Fighting Back
Home Up Final Indignity


Round 7, the Shaggie Saga Continues:

SSQQ Responds to the Michigan Law Firm

April 1, 2000

Mr. Mark Zietlow
Cunningham Dalman, P.C.

Attorneys at Law
PO Box 1767
Holland, Michigan 49423

Dear Mr. Zietlow,

I have received your letter dated March 27, 2000. Your initial words were…

“We represent Licensing Resource Group, which is the exclusive licensing agent for Texas A&M University. Licensing Resource Group has brought to our attention the fact that you are using the mark “Forbidden Word,” in connection with a dance, and advertise “Forbidden Word Jitterbug” dance lessons. The mark “Forbidden Word” is exclusively licensed to Licensing Resource Group.”

My name is Rick Archer. As the owner of SSQQ Dance Studio I appreciate your bringing this concern to my attention. It isn’t often I receive such well-written threatening letters. I believe your document merits a reply, so I am indeed responding in writing. Please forgive the length of this letter. I find this situation to be very complicated and it may take a while for me to sort out the issues at hand.

For one thing, I am very naïve in legal matters. I have never been sued.  Nor have I ever even been threatened with a lawsuit until you helped me cross this threshold, thank you very much. I will never forget you in this respect. So please bear with me. I am understandably nervous because we are playing in your court, so to speak.

For starters, do I have permission to type the words “a-g-g-i-e Jitterbug” in this letter? I am indeed most fearful of making any further licensing infringements!!  Perhaps it is better if for the remainder I simply of the letter refer to the offending term as the “Forbidden Word”.

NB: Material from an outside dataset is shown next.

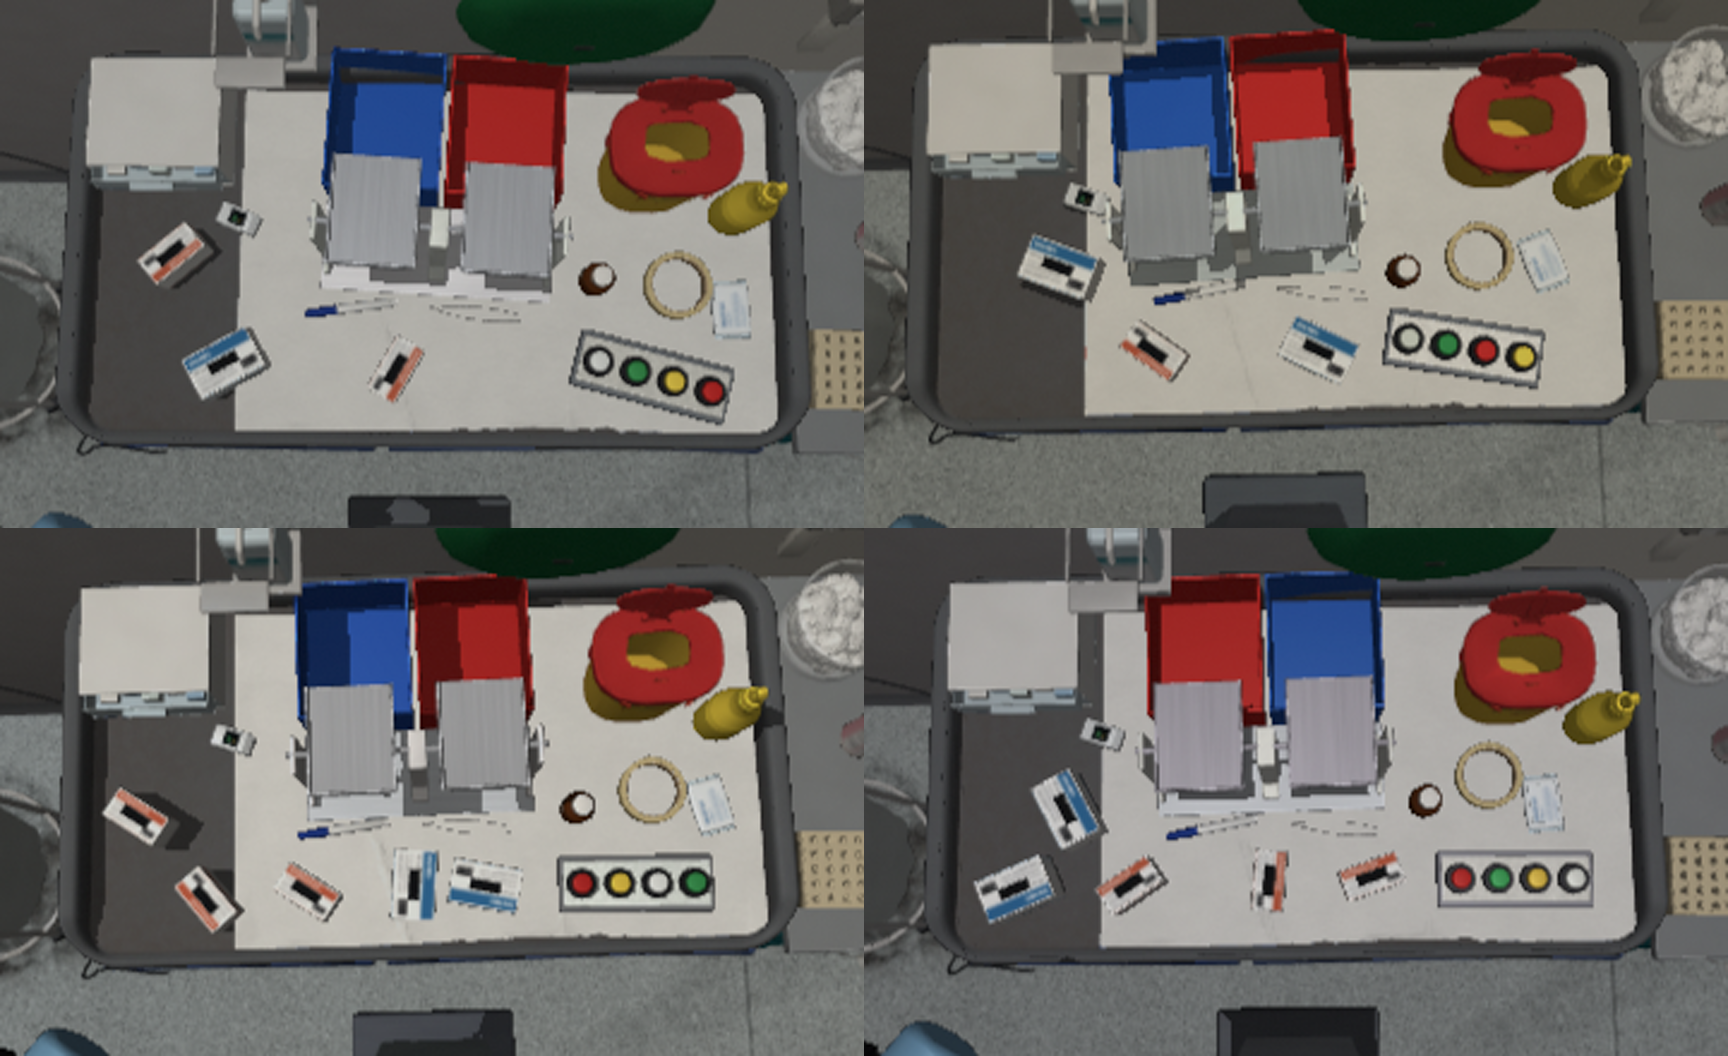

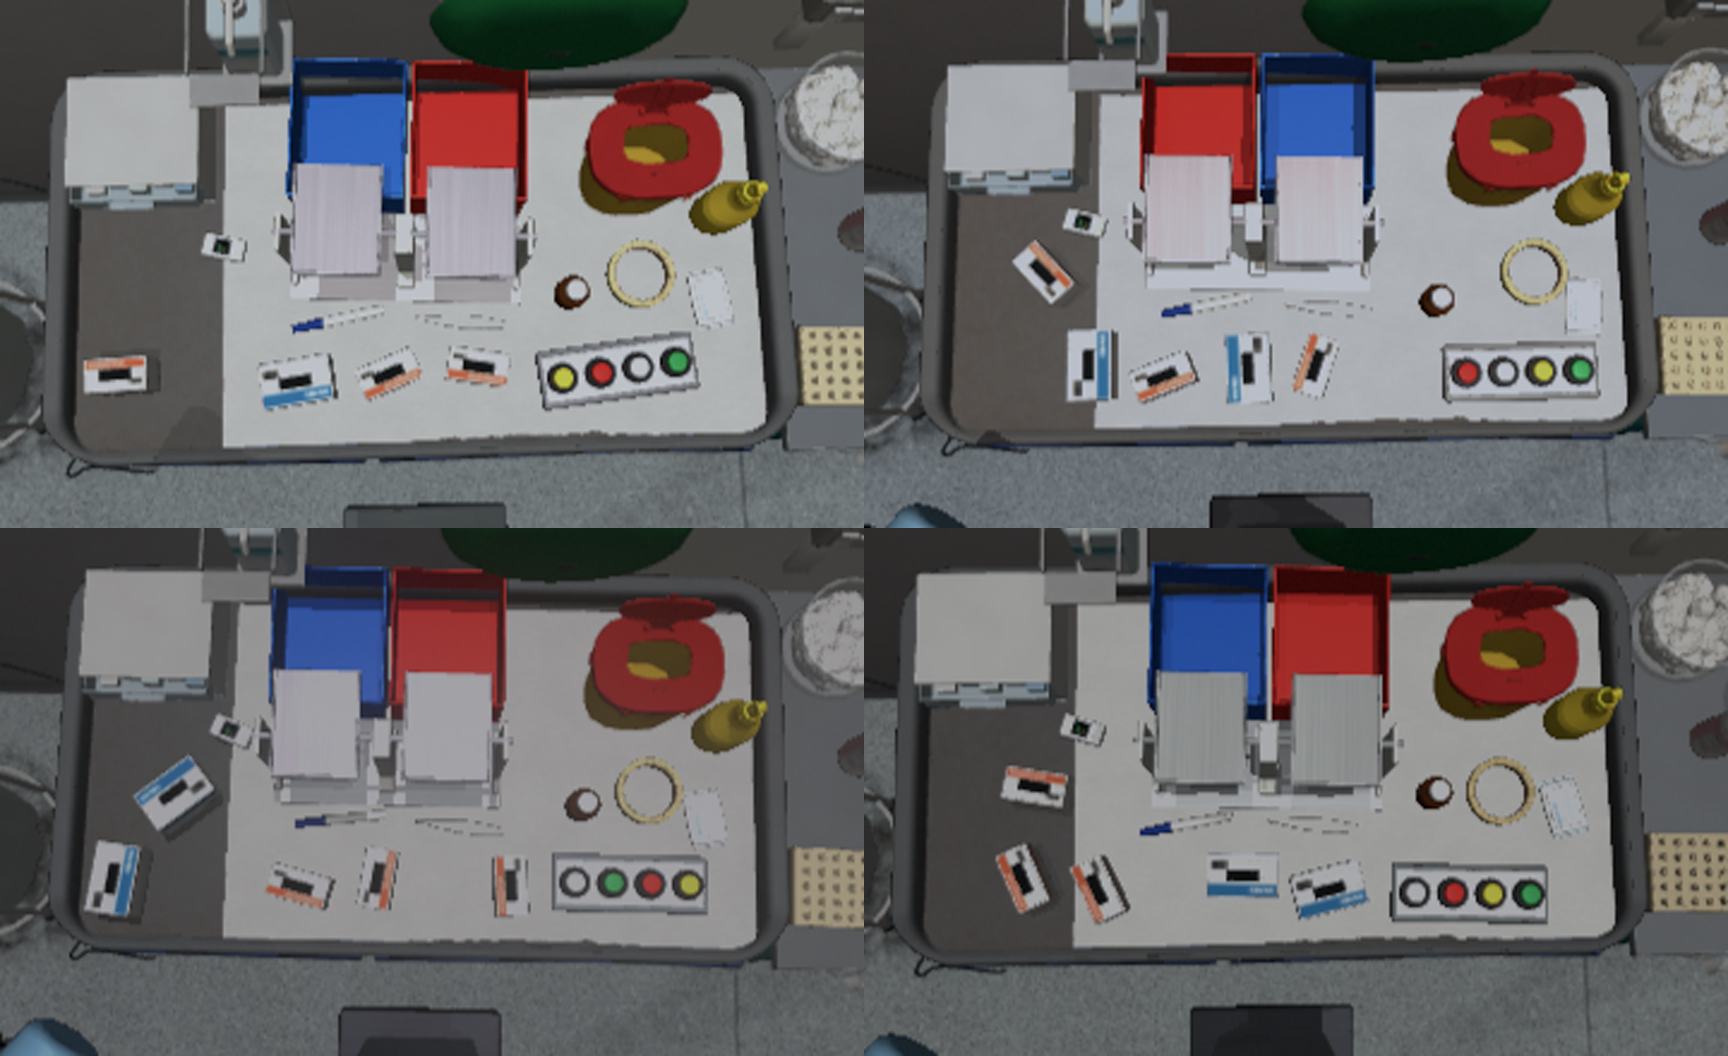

I have been told that ignorance of the law is no excuse when it comes to serious legal matters, plus I am intimidated by the strong language in your letter. I feel like I am crossing a minefield in writing back to you. If I do indeed cross some unwritten line in the sand and offend, you have my most humble apology. Your patience with me will be greatly appreciated.

Before I ask some questions, I feel the need to supply some background information. I am not quite sure whom I am dealing with.

Here in Texas, graduates of Texas A&M are considered by some people to be “Stupid”. In my dealings with graduates of Texas A&M, I personally have never met anyone from Texas A&M whom I considered to be in any way “Stupid” at all, but nevertheless I must acknowledge the rumor persists.

May I ask a question? – Is it because Texas A&M-trained lawyers are considered “Stupid” that the Licensing arm of TAMU decided to go all the way to Michigan to find some smart lawyers?  Or is it that A&M doesn’t actually have a law school so they are forced to hire out-of-state mercenaries to do their dirty work?  I would have thought that in a state as large as Texas, TAMU could have found a locally trained lawyer, but perhaps the thought of hiring a lawyer trained by some other state university is completely out of the question. If you have the time, could you please clarify why a Michigan Law Firm represents TAMU?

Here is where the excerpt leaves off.